Public Accounts Committee (PAC) was told that 170 employees of the Oil and Gas Development Company Limited (OGDCL) had been found guilty of submitting fake or forged documents during scrutiny, media reported.
Audit officials, during a briefing on the audit report of the petroleum ministry, told the committee that out of the total 170 employees who were found guilty, five were sent on forced retirement with complete incentives, 18 were demoted to lower grades, whereas, 80 employees were facing cases in the court.
The committee was informed that the documents of 15,000 OGDCL employees were scrutinised. The managing director of the company told the committee that some of the employees had forged their documents altering their dates of birth, grades or divisions in their educational documents.

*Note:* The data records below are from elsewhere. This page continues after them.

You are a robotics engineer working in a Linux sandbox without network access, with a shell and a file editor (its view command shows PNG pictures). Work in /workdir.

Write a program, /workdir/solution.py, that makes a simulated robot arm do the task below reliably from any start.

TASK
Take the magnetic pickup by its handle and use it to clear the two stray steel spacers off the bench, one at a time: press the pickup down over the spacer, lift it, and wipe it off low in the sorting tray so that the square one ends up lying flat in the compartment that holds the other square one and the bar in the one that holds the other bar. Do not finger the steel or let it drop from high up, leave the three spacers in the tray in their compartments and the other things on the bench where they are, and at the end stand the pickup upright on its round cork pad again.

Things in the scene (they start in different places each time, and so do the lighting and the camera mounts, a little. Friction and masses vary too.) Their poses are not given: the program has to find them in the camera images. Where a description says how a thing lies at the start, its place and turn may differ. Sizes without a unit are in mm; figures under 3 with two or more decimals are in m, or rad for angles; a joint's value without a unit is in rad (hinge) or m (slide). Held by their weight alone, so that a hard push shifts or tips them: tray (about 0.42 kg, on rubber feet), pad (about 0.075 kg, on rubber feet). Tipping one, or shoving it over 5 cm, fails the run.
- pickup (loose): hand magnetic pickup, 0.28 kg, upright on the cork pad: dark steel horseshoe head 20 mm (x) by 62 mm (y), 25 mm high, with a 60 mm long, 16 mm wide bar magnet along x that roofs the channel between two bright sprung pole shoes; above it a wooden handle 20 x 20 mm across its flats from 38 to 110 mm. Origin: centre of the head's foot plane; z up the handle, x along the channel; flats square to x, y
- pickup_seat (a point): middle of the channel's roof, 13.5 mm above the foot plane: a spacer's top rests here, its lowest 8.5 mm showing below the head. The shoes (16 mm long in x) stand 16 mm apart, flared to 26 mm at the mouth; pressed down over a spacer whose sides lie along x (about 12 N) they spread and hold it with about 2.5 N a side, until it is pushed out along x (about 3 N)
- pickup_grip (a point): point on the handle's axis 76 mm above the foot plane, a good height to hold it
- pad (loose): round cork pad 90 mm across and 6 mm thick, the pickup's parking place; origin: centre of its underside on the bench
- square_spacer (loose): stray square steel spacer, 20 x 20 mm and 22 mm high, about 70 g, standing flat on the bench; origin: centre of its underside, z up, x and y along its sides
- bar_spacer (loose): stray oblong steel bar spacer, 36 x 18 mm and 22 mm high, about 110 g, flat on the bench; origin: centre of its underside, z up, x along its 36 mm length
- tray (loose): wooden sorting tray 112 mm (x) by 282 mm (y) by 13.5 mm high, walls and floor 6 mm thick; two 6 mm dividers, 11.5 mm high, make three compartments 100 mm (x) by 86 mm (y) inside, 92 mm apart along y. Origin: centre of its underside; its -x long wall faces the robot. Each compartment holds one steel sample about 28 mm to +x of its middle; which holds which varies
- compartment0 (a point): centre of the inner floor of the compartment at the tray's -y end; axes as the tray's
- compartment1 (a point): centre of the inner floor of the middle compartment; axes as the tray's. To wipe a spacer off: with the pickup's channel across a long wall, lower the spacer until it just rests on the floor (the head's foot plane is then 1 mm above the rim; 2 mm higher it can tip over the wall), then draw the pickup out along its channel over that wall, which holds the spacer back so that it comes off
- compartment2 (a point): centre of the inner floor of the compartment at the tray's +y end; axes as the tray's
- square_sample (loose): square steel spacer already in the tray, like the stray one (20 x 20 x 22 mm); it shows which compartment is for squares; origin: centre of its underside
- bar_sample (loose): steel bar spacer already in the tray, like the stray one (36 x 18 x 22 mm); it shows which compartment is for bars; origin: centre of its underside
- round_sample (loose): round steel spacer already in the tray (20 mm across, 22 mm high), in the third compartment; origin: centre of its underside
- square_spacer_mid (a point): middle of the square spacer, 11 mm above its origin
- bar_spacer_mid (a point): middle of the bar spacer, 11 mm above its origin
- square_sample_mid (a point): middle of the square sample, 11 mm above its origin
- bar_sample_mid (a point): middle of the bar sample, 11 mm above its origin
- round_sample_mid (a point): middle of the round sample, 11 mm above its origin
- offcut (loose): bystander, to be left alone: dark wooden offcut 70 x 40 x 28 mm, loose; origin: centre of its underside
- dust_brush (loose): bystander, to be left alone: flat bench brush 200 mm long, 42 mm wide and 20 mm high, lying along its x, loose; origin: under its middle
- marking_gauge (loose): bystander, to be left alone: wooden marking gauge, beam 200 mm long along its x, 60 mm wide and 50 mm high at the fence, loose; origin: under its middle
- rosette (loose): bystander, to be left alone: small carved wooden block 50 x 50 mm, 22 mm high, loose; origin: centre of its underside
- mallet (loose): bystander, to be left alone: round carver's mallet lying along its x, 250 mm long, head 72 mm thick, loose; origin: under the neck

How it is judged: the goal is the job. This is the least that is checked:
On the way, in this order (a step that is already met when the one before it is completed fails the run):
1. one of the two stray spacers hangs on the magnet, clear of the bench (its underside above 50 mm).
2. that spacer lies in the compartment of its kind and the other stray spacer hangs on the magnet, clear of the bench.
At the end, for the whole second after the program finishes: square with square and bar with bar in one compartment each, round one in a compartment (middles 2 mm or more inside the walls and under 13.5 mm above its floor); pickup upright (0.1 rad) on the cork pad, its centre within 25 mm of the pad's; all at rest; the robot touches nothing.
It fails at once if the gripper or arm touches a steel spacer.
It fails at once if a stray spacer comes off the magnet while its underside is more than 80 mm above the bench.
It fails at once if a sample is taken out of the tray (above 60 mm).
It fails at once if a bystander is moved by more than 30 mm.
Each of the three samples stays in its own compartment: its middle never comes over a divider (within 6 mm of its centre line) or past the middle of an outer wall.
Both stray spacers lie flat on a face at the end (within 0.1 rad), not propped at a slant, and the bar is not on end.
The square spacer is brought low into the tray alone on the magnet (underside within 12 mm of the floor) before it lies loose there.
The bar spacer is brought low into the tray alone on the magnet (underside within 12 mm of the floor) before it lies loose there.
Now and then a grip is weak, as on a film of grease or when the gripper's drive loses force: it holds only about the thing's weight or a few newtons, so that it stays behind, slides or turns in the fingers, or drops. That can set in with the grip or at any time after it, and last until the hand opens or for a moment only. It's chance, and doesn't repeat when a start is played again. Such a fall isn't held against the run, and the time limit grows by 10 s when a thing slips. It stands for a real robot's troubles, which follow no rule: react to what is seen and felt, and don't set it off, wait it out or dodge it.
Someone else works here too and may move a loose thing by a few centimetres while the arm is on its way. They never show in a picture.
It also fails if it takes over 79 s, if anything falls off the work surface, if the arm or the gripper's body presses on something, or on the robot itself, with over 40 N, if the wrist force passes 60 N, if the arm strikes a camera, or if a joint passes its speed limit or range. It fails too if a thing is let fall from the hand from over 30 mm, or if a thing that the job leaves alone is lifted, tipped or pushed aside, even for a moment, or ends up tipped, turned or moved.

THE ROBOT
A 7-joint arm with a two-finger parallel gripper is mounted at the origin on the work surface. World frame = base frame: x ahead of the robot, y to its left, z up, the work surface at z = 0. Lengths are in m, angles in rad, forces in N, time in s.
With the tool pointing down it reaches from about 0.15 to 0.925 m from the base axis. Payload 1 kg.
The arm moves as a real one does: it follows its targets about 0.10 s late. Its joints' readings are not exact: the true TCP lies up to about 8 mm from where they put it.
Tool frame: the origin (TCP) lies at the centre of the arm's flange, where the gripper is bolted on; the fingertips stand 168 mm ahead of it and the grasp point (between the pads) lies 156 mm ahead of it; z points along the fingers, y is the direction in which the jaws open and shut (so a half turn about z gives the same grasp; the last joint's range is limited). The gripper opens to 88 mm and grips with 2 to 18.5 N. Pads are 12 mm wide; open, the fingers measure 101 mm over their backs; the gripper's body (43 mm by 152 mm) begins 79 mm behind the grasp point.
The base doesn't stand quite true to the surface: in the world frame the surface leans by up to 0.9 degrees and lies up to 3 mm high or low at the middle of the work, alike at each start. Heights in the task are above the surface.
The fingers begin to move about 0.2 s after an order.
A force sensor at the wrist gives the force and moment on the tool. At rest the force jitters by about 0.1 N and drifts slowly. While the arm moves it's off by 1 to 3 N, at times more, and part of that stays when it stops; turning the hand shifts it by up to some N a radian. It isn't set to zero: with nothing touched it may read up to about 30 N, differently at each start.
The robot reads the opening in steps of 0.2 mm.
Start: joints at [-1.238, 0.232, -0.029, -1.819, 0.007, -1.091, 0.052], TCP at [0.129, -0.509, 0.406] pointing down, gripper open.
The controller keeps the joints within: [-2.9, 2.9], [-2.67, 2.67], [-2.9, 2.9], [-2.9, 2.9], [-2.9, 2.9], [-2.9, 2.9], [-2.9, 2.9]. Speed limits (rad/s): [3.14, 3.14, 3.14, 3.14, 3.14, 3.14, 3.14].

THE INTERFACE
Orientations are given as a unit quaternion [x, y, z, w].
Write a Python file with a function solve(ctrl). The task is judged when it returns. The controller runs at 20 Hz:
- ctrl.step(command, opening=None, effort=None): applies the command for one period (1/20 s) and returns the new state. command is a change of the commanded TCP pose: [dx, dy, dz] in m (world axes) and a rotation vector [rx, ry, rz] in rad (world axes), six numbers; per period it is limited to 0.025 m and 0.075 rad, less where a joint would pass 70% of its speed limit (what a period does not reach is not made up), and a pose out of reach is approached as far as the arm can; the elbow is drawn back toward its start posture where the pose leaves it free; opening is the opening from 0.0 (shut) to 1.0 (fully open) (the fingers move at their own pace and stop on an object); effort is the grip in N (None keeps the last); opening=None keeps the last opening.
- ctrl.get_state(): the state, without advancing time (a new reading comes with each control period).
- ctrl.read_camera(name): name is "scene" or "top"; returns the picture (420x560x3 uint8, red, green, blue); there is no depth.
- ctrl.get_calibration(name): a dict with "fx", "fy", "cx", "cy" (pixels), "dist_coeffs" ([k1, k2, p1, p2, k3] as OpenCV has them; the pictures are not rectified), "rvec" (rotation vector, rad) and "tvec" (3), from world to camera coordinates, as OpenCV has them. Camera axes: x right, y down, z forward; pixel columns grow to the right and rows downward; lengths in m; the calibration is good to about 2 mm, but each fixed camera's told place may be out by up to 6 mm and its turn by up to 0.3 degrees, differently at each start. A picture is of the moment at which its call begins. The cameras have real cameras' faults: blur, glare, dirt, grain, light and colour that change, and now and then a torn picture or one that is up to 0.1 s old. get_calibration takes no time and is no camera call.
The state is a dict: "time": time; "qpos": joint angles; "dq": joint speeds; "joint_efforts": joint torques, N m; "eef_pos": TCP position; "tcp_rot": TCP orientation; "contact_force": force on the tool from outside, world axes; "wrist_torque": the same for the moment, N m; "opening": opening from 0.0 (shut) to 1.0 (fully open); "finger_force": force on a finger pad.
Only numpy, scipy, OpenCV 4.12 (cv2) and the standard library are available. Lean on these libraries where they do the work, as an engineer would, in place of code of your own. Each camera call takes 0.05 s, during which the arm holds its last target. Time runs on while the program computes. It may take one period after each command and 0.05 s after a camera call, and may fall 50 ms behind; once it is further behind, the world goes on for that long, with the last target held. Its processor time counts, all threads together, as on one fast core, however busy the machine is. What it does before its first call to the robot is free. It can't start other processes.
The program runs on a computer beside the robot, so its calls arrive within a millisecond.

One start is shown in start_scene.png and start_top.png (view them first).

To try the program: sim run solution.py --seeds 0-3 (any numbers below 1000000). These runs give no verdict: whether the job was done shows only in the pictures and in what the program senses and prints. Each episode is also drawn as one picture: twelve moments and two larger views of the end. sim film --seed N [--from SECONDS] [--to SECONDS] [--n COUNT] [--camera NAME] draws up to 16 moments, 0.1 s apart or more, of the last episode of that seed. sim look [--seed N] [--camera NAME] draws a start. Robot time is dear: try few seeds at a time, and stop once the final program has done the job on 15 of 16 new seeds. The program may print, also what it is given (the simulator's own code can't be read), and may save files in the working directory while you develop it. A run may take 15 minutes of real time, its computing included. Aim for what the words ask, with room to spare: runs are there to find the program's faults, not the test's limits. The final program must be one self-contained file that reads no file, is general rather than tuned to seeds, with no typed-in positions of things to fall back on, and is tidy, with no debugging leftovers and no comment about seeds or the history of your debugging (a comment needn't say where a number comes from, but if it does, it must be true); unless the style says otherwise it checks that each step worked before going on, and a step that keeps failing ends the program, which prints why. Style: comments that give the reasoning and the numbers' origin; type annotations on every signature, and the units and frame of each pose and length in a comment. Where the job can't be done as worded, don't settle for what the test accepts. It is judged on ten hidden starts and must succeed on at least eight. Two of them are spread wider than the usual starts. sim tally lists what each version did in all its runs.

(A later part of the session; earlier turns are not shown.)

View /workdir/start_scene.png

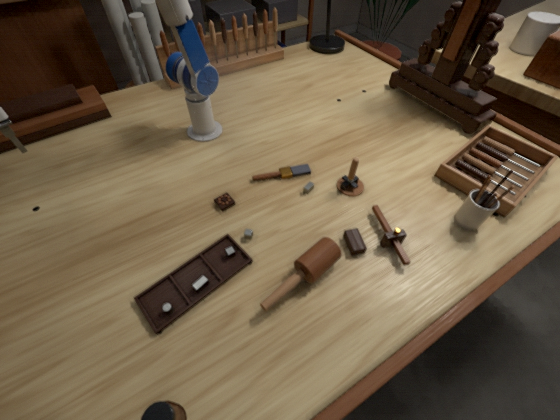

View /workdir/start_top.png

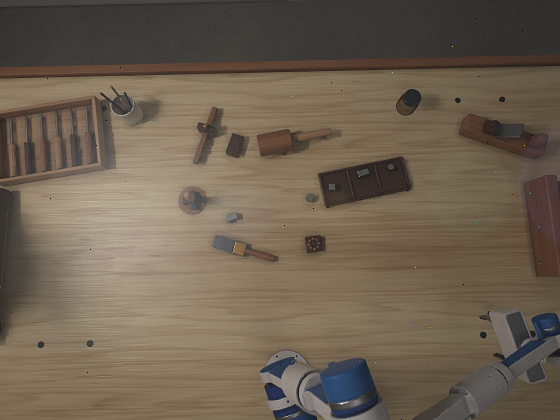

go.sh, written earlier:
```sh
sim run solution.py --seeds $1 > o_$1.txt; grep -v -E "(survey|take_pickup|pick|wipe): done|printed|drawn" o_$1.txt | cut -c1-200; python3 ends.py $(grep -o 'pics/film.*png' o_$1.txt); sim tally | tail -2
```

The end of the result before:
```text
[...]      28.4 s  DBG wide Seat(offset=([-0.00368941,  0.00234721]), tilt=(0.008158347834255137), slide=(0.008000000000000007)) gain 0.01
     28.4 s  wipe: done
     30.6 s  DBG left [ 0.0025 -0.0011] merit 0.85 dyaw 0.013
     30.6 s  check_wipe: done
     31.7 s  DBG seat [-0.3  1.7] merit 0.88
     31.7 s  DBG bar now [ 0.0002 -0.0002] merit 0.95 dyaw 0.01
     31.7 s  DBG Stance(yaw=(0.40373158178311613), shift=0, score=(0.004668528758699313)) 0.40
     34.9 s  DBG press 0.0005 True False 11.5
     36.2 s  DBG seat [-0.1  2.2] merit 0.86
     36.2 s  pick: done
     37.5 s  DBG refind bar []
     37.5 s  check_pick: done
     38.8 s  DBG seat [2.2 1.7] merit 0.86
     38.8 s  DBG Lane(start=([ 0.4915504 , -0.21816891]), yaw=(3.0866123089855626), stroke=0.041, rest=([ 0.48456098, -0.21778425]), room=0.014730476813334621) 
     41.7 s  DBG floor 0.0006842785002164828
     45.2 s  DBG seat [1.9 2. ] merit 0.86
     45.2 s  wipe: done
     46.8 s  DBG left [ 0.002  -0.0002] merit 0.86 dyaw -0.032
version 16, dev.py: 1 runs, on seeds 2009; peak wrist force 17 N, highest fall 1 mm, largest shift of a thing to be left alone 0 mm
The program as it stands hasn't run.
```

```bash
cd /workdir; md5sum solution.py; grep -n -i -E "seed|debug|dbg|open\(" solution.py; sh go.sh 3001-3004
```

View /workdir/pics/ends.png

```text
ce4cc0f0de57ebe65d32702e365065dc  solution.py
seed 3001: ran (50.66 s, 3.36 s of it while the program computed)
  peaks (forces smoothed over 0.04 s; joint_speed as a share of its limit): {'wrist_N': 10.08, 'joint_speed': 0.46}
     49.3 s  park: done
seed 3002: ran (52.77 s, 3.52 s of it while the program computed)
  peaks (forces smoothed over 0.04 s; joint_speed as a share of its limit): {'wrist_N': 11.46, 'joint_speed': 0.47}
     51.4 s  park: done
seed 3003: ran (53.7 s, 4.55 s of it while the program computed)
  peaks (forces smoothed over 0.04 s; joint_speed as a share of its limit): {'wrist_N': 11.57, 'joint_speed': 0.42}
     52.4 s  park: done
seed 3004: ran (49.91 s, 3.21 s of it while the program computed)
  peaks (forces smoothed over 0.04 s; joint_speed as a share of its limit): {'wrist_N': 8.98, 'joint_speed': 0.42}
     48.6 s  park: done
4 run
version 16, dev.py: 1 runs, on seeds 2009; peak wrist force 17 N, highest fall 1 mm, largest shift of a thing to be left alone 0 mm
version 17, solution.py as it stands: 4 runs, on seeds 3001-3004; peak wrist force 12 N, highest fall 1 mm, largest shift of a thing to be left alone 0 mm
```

In his initial response to the report, PAC Chairman Khursheed Shah opted to sweep the matter under the carpet, questioning the audit officials why they were pushing the matters of employees, but later deferred the para after the officials opposed him.
The audit officials said that ignoring the matter would send a wrong signal to other institutions. Sardar Ashiq Gopang, a committee member, said that criminal cases should be filed against these employees.
The committee was also informed that the national exchequer had suffered a loss of Rs370 million in connection with the annual examination of CNG stations. According to the report presented by audit officials, the loss was incurred due to the negligence of Oil and Gas Regulatory Authority.
Subsequently, the PAC directed the government to submit a complete record of the CNG sector.
Shah said that the circular debt has hit a mark of Rs500 billion and that new government will have to pay Rs500bn to clear the circular debt.